MAY 31 was World No Freedom Day. World Health Organisation (WHO) propaganda disguised it as World No Tobacco Day (WNTD). In response, the Free Market Foundation (FMF) celebrated World Tobacco Freedom Day and Free to Choose Day.
The difference between the WHO and such surrogates as our anti-freedom health department, on one hand, and the FMF, alongside the world’s freedom-lovers, on the other, is that the former want to control you and the latter want you to control yourself.
Why on earth does the FMF care about smokers? It does not. It cares about you. Especially if you hate smoking. The more anti-tobacco you are, the more the FMF cares about you because you might not realise how seriously anti-tobacco fanaticism threatens every aspect of your life and liberty.
The theme of the WHO’s WNTD was compulsory ‘plain packaging’. Unless the madness is stopped, the idea will be taken to its logical conclusion. Everything targeted by prevailing health fads will have to be plain packaged.
Calling what they have in mind ‘plain packaging’ is an obnoxious lie. Literally. What they demand is obnoxious black packaging with obnoxious pictures of rotting body parts. They want everyone who sees a cigarette pack to endure their most obnoxious fantasy.
We have been bombarded by so much propaganda that it is difficult to get decent people to see through official lies, exaggerations and consumer insults. The most obnoxious lie is that people for smokers’ rights are against protection from ‘passive’ and ‘second-hand’ smoking. On the contrary, smokers’ rights advocates care more about non-smoker’s rights than anti-tobacco fanatics who want to prohibit the perfect protection of ventilated indoor smoking areas and force smokers onto the pavement where innocent victims become passive smokers. At their draconian behest, big buildings and factories have big gatherings with big clouds of smoke through which non-smokers must walk.
The FMF also cares more than health fanatics about the cost of caring for smokers at public expense. The truth is that smokers subsidise non-smoker health by contributing more to government revenue than is spent on them.
If people allow the continued erosion of cherished principles, they will have no principled argument against what will follow in other contexts. At today’s Free to Choose Tuesday celebration, the FMF displayed what awaits consumers who do not defend smokers’ rights: ‘plain packaged’ cold drinks, chocolates and wine. Attractive and dignified branding was covered up and replaced by images of cancer-ridden, rotting body parts. Cars are more dangerous than tobacco, so a car was ‘plain packaged’ with make and model blanked out and sporting ‘health’ warning and photographs of mangled bodies.
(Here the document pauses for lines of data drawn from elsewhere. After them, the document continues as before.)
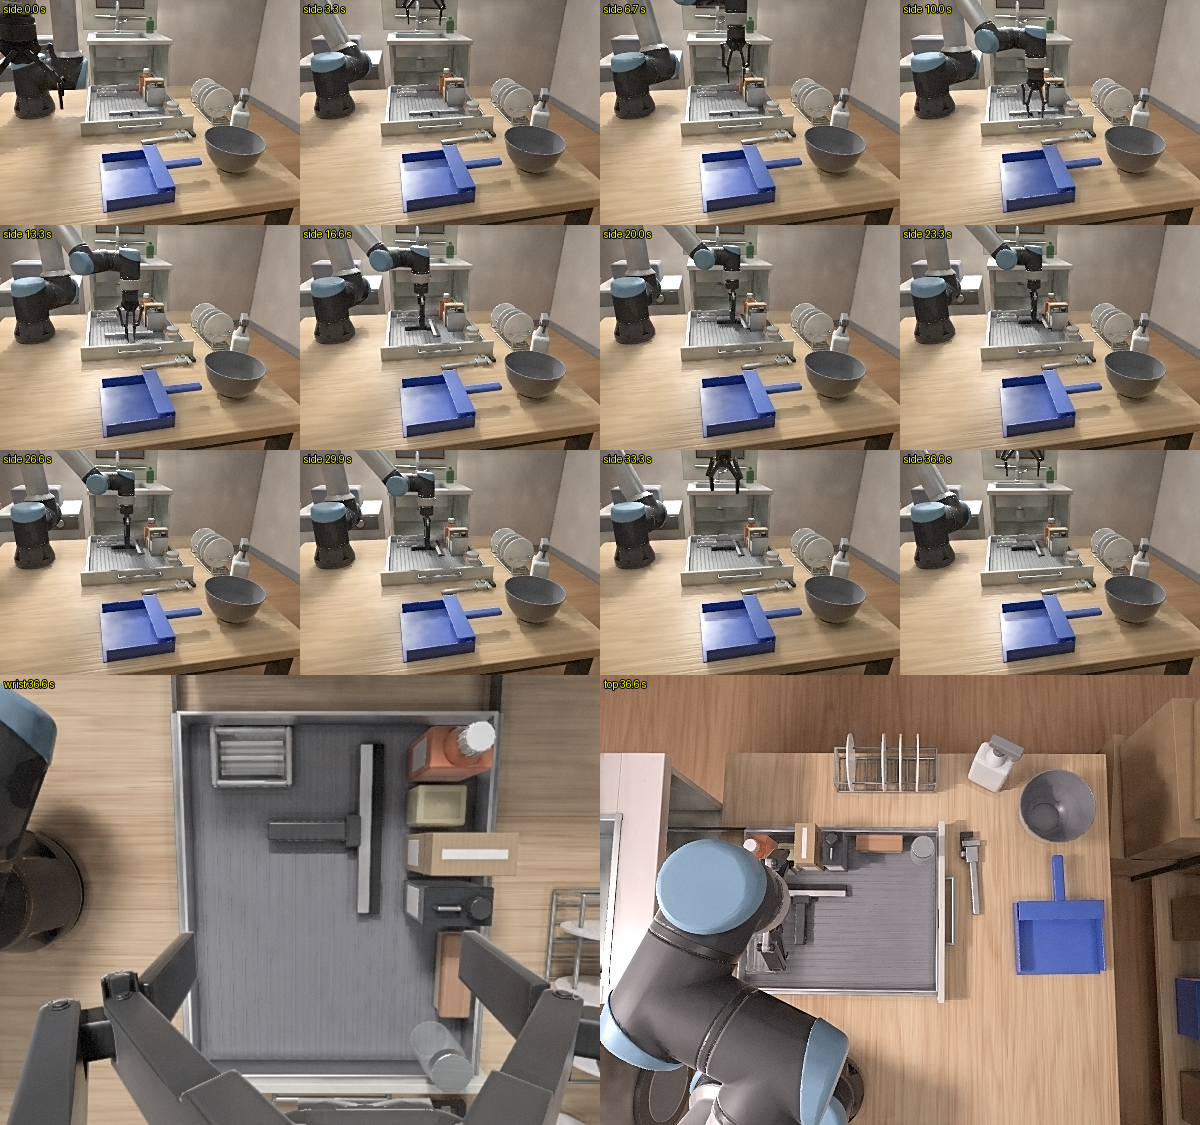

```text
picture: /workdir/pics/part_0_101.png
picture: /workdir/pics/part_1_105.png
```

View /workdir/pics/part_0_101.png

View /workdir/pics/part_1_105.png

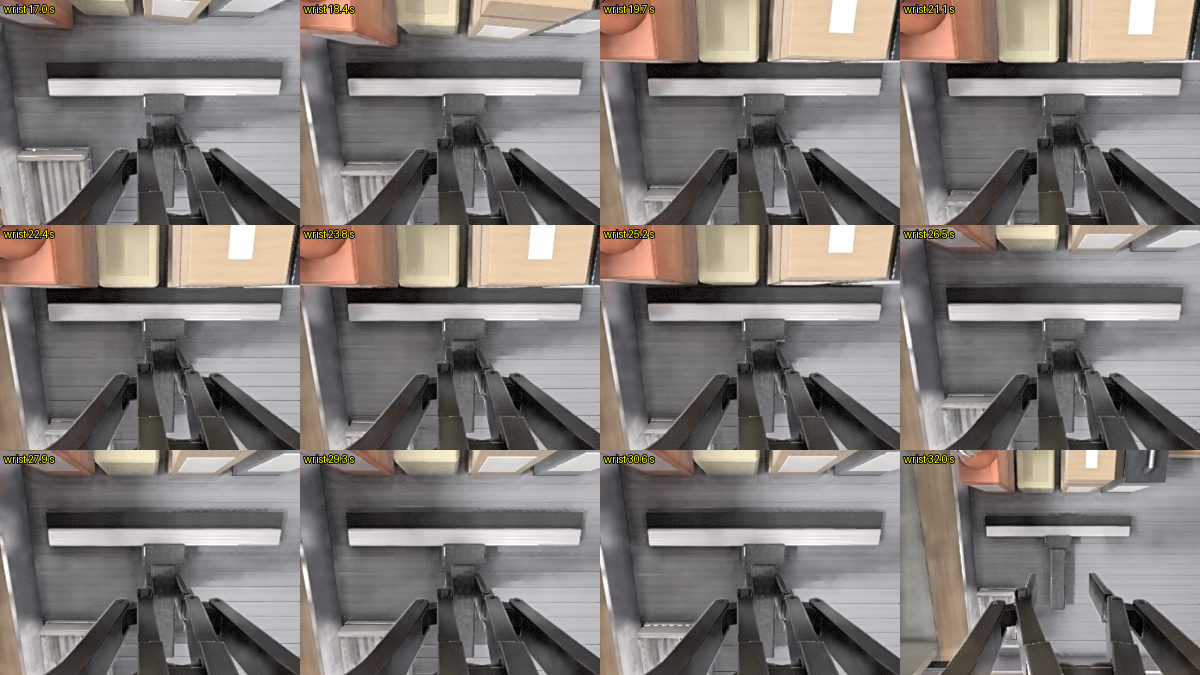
Today was a modest start to what should become a worldwide pro-rights response to health fanaticism. Next year, other products loathed by health fanatics will be ‘plain packaged’, such as salted nuts and crisps, salad dressing, braai meat, health supplements, alternative medicines, baby food, traditional herbs and roots, acupuncture needles, and easy chairs.
The consumer rights alternative to the WHO’s torrent of twitter twaddle is #ConsumerRights. Product-specific twitter hashtags are being added to #AgainstSugarTax.
To the WHO and its surrogate health departments, you are like a tree in an orchard. To the FMF, you have a mind. Your psychological and physical health entail complex body-mind relationships. Seemingly unhealthy behaviour may be a healthy way of coping with lethargy, pain, fatigue, depression, insecurity, stress, and more. It might promote happiness, contentment, stimulation, creativity, concentration or relaxation, all of which are mentally and physically healthy.
If you do not want the wine bottle on your dinner table to be black and displaying sickening photographs of rotting livers, if you want product information and brand competition, if you want to be the boss of yourself, you must oppose plain ghastly packaging.
• Louw is executive director of the FMF.